Kunala Stupa and Monastery

Name of Site: Kunala Stupa and Monastery

Location: Taxila

Date of Construction: 2nd Century AD

The site is located 2 km north-east of Taxila Museum in Sirkap village at the top of the Hathial spur and can be approached via National Highway 125-Sirkap road from Taxila Museum. One has to cross the walkways of Sirkap City and cross the Walkway and the fields to reach the Kunala site. Kunala monastic establishment consists of a monastery and a stupa on its east. Originally there was a small stupa, which, according to Sir John Marshall, was erected in Saka-Parthian times, but it is now incorporated inside the present large stupa. It lay in its north-west corner and was perched on a small rocky eminence well inside the city wall. Kunala Stupa thought to date to the 2nd century AD. It was made of rough blocks of limestone and consisted of a square plinth with drum and dome above, measuring 9 3 m in height. The enlarged stupa is built of semi-ashlar masonry and is standing on a lofty rectangular base, measuring 19.5 m east to west and 32m north to south, with a step projection on the northern side. The base rises in three terraces: the lowermost one is relieved by a series of Corinthian pilasters, the middle one is plain but covered with a coating of plaster, and the uppermost one, exceptionally high, follows the design of the lowest terrace. This type of stupa is typical of this late period. The monastery on the west is not planned directly in relation to the stupa, except that its main entrance faces the stupa on the east. This anomaly was probably due to the nature of the land available here.

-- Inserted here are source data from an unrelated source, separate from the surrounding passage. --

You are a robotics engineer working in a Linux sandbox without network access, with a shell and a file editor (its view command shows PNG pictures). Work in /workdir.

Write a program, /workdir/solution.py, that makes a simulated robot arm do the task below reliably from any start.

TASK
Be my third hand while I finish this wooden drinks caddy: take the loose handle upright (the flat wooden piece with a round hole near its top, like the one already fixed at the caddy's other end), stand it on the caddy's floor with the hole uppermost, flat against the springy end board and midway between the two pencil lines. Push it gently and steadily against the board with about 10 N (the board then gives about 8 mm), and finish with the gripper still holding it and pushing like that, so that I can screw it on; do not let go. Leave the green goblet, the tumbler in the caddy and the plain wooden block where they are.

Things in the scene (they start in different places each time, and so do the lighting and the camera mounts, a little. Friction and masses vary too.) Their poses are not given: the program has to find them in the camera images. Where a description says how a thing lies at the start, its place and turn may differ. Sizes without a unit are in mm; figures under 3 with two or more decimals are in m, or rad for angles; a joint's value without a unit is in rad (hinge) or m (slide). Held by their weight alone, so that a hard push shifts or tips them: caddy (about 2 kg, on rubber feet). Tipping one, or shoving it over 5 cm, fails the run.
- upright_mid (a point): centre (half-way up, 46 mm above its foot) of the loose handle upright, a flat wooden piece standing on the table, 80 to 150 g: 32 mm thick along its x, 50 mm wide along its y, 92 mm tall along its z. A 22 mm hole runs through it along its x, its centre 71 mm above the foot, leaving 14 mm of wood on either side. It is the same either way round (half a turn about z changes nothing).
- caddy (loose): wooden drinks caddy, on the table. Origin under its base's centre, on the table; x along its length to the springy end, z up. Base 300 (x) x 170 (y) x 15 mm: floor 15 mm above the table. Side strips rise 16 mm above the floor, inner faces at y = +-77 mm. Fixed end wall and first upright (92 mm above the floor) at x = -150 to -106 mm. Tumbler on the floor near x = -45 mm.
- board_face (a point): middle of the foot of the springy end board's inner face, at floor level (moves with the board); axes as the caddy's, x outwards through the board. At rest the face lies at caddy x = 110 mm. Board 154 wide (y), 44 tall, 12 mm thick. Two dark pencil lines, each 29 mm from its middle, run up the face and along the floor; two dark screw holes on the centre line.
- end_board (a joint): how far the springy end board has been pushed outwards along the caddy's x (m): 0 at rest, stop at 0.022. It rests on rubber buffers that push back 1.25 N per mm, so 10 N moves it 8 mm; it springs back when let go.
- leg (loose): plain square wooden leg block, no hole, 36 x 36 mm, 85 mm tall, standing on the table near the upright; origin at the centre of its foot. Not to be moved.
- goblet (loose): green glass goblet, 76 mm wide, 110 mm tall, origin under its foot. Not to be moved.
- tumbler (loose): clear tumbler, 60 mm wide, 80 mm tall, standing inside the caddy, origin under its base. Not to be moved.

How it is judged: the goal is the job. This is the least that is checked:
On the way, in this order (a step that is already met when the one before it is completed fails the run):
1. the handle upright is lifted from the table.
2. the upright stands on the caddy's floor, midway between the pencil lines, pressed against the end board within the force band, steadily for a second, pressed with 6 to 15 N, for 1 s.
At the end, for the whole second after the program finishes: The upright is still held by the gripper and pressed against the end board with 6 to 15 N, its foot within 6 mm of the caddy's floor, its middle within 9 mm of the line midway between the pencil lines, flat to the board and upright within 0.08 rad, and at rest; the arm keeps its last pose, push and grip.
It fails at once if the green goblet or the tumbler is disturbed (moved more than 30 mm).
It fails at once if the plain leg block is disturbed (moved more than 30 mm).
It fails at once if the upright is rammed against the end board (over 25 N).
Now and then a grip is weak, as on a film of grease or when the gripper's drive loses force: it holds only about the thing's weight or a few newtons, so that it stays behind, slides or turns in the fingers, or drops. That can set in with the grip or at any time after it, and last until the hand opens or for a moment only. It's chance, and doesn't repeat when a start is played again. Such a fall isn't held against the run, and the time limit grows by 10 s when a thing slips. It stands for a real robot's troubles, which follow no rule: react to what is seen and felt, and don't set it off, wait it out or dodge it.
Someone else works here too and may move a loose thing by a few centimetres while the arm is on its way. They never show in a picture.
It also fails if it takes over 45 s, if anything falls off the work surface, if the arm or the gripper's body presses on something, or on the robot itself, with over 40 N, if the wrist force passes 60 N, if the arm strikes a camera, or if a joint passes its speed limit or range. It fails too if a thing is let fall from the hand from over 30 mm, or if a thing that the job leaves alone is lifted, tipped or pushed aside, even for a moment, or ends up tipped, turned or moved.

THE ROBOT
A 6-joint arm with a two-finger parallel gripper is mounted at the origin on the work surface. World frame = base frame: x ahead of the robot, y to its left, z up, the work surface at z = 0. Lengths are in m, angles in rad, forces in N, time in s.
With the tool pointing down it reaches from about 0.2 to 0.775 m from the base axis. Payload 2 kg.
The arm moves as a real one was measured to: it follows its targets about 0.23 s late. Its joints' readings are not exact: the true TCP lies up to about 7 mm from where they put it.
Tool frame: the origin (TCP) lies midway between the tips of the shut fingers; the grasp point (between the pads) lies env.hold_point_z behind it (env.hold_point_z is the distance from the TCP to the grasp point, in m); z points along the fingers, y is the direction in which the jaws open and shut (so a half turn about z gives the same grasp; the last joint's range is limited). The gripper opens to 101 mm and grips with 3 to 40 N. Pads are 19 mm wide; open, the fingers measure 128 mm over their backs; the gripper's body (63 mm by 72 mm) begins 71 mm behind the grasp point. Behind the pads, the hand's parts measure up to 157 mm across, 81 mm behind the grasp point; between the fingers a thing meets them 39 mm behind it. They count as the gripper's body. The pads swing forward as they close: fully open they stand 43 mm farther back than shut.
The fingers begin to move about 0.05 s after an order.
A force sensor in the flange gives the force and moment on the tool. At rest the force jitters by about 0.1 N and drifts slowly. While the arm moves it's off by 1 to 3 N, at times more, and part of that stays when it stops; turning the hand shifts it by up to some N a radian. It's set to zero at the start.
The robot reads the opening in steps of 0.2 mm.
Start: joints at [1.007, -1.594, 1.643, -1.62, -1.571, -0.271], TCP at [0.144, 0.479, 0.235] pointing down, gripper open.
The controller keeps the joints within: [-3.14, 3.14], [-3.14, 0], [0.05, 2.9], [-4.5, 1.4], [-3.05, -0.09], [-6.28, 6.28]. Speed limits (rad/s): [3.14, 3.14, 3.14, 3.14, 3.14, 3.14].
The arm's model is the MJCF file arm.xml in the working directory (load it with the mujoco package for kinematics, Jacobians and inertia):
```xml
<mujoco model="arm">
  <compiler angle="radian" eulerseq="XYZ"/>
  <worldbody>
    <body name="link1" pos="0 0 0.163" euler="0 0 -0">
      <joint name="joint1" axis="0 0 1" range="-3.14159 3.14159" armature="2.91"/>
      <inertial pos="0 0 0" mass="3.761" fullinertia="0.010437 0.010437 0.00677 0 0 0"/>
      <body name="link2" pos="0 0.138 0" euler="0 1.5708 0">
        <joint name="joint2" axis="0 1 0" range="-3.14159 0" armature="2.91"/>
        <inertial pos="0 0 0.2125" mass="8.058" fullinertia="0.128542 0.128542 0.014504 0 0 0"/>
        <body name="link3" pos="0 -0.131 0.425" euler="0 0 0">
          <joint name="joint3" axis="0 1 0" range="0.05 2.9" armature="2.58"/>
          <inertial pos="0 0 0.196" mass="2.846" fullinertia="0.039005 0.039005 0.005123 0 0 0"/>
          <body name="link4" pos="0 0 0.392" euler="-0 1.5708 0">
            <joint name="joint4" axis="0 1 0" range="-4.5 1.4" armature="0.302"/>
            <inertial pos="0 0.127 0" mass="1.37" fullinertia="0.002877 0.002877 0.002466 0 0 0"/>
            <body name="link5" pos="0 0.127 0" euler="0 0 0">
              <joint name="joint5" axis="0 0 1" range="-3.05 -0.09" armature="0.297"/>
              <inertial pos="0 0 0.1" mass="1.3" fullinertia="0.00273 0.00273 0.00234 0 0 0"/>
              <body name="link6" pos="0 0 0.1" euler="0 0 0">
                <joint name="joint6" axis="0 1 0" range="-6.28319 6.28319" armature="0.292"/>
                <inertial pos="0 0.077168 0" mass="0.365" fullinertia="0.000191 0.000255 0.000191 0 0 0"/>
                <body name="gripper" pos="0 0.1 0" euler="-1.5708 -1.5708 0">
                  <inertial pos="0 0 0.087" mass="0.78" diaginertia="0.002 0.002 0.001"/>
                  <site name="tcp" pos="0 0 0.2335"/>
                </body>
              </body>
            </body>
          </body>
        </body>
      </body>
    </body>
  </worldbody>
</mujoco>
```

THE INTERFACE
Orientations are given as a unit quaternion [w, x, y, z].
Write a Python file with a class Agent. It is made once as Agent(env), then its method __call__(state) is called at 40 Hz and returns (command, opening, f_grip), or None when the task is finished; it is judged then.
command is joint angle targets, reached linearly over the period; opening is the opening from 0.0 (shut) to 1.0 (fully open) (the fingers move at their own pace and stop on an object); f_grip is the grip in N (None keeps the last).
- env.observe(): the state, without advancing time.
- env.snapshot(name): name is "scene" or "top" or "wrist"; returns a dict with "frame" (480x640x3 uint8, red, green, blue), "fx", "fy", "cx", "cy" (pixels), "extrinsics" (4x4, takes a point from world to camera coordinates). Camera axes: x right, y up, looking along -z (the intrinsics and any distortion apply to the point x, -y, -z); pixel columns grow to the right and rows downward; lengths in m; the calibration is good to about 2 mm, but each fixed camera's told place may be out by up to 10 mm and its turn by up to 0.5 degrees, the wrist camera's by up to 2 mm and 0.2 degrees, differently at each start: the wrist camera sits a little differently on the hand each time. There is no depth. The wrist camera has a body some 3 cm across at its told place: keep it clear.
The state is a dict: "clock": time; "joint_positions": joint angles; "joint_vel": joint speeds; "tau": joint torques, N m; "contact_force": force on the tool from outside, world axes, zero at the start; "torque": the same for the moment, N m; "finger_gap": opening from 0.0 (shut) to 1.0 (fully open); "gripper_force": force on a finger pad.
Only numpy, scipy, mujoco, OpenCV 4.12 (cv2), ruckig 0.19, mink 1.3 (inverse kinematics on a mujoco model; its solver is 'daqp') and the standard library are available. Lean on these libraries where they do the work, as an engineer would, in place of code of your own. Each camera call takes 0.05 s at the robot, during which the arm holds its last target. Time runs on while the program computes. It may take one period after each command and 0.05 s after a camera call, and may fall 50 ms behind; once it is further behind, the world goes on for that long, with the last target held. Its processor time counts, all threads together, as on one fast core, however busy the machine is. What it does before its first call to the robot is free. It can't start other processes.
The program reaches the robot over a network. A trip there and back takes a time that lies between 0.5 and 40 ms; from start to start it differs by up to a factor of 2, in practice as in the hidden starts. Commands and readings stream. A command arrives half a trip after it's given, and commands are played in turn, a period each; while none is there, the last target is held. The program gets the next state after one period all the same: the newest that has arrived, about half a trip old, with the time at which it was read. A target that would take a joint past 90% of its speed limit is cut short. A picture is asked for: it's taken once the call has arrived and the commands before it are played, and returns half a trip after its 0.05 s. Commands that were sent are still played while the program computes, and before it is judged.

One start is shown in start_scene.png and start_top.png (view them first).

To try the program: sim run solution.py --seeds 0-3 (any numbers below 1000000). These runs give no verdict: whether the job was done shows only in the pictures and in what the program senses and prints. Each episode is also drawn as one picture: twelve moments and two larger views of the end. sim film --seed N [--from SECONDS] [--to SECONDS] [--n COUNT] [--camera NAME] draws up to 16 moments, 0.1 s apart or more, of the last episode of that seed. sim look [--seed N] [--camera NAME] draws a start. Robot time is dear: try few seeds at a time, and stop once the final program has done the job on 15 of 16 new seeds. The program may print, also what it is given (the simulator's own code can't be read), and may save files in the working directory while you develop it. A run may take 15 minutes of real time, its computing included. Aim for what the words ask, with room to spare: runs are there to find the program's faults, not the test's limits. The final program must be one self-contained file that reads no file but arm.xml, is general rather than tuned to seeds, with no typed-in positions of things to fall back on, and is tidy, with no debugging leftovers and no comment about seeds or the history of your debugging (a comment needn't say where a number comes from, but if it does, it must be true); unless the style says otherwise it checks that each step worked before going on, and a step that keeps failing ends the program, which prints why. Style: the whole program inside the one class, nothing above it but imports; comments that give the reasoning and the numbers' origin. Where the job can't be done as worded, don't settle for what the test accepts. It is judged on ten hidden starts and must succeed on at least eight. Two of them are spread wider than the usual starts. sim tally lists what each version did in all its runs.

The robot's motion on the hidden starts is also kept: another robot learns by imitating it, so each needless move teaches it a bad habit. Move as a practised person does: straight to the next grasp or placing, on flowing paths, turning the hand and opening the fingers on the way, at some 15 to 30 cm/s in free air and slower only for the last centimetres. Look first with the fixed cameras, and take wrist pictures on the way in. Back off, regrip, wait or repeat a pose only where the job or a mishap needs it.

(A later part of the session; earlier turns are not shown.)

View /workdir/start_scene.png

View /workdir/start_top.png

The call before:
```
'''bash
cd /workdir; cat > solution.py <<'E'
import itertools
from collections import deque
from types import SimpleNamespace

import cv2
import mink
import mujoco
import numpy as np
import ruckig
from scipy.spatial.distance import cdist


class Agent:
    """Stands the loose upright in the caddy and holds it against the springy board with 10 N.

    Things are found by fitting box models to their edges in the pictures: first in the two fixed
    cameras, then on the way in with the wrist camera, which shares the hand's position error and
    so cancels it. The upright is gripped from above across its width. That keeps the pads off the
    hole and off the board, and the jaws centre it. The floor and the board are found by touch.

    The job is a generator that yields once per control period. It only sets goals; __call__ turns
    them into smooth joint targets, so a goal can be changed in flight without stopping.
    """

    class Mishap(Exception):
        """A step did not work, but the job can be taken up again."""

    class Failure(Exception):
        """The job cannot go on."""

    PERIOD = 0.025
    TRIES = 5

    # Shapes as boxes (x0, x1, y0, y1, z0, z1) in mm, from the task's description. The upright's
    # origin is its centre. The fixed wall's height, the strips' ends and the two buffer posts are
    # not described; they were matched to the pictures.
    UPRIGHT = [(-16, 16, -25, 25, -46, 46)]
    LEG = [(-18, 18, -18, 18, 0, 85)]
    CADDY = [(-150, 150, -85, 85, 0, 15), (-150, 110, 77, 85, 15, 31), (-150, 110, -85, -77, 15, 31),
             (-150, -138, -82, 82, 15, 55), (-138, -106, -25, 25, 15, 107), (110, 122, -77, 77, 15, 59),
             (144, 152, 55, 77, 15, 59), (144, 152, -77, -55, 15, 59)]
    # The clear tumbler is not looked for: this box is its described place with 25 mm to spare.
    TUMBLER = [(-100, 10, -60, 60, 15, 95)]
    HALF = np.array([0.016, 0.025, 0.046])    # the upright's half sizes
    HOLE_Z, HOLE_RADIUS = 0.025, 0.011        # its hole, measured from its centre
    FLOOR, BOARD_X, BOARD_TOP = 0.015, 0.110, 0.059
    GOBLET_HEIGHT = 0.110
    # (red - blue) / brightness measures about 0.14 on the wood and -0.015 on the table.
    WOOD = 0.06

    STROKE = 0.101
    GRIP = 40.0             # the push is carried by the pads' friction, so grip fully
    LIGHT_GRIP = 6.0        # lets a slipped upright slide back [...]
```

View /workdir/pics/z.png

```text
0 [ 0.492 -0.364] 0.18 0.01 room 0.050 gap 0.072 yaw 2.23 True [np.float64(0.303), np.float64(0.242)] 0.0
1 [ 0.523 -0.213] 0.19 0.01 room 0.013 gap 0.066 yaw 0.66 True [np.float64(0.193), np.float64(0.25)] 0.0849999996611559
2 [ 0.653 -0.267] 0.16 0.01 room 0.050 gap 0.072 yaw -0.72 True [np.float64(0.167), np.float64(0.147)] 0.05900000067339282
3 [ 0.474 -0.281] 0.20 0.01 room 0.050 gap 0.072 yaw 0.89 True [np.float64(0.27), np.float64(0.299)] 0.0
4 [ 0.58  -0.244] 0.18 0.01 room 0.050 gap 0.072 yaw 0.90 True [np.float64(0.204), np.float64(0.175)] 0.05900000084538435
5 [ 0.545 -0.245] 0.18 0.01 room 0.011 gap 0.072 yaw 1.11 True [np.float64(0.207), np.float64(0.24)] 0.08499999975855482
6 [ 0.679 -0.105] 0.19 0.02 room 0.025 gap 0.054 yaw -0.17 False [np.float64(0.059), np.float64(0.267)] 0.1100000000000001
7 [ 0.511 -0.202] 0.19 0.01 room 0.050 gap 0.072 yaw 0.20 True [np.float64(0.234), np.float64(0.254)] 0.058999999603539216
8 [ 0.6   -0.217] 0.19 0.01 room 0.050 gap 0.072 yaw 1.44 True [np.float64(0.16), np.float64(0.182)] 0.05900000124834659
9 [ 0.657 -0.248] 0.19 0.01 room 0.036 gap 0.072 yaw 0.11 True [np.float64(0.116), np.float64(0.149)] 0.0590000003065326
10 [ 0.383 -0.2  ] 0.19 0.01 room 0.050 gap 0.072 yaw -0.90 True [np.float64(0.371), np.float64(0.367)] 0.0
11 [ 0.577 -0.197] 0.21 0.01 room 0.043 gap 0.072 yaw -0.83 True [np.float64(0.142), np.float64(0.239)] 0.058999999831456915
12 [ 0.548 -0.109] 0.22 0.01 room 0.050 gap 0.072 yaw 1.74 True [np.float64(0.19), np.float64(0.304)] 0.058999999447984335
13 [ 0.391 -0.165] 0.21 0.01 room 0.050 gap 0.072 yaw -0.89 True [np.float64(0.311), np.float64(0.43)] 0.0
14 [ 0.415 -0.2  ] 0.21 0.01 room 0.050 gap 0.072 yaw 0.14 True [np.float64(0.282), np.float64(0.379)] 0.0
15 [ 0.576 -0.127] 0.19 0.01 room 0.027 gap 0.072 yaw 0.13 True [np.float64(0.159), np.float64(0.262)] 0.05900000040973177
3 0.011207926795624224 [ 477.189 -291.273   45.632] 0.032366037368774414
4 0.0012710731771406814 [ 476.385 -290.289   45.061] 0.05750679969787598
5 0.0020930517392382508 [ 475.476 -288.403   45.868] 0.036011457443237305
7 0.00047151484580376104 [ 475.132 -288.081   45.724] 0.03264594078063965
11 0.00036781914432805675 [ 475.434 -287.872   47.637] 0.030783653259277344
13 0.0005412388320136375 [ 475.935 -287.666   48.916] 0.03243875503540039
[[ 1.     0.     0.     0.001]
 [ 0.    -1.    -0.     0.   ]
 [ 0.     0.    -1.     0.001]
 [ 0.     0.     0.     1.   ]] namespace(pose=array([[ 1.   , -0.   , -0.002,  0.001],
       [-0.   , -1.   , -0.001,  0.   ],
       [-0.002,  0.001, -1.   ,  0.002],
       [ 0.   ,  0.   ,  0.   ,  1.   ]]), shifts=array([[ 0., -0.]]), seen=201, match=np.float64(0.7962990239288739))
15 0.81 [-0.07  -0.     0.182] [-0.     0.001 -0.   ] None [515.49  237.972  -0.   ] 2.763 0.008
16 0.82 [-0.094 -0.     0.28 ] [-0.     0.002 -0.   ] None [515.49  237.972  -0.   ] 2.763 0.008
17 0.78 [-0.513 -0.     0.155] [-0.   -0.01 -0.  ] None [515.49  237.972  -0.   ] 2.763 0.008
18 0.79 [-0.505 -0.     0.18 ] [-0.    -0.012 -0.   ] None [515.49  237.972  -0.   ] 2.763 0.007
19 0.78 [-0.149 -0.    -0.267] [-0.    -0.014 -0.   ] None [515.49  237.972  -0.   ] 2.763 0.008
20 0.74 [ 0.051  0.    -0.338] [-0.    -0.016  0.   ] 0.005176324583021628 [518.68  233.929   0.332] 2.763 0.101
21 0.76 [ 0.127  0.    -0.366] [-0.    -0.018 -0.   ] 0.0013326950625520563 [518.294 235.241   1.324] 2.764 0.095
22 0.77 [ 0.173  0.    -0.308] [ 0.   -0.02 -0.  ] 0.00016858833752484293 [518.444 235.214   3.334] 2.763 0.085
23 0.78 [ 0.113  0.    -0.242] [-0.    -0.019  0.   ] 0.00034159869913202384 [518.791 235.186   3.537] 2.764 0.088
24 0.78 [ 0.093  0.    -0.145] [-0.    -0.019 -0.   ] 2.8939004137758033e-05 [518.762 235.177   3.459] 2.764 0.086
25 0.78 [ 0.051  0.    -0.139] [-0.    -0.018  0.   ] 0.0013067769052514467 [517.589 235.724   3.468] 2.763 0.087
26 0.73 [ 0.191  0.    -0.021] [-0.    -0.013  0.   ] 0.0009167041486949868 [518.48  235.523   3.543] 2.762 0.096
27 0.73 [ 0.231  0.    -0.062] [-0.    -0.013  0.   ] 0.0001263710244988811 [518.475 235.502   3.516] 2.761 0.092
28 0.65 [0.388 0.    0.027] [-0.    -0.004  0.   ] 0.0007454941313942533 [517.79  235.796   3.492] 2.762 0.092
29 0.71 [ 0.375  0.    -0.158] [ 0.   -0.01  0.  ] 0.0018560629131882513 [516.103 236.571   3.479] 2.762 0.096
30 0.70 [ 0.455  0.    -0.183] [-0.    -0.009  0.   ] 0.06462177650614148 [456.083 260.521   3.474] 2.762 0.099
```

The monastery consists of a large rectangular court and a smaller (assembly) hall on its south, with the eastern wall of both following the same alignment, the two together measuring 61 m. The smaller hall, which had four pillar bases in the centre obviously for supporting the roof, has a doorway on the west leading perhaps to other facilities that are no longer traceable. The main court has an open quadrangle in the centre and a veranda around and a range of cells behind it, nine cells on each of the four sides, only the corner cells being bigger. They may all be approached from the quadrangle, which has steps on each of the four sides and the remains of a bath at its south-west corner. A drain has been provided to take water out of the quadrangle.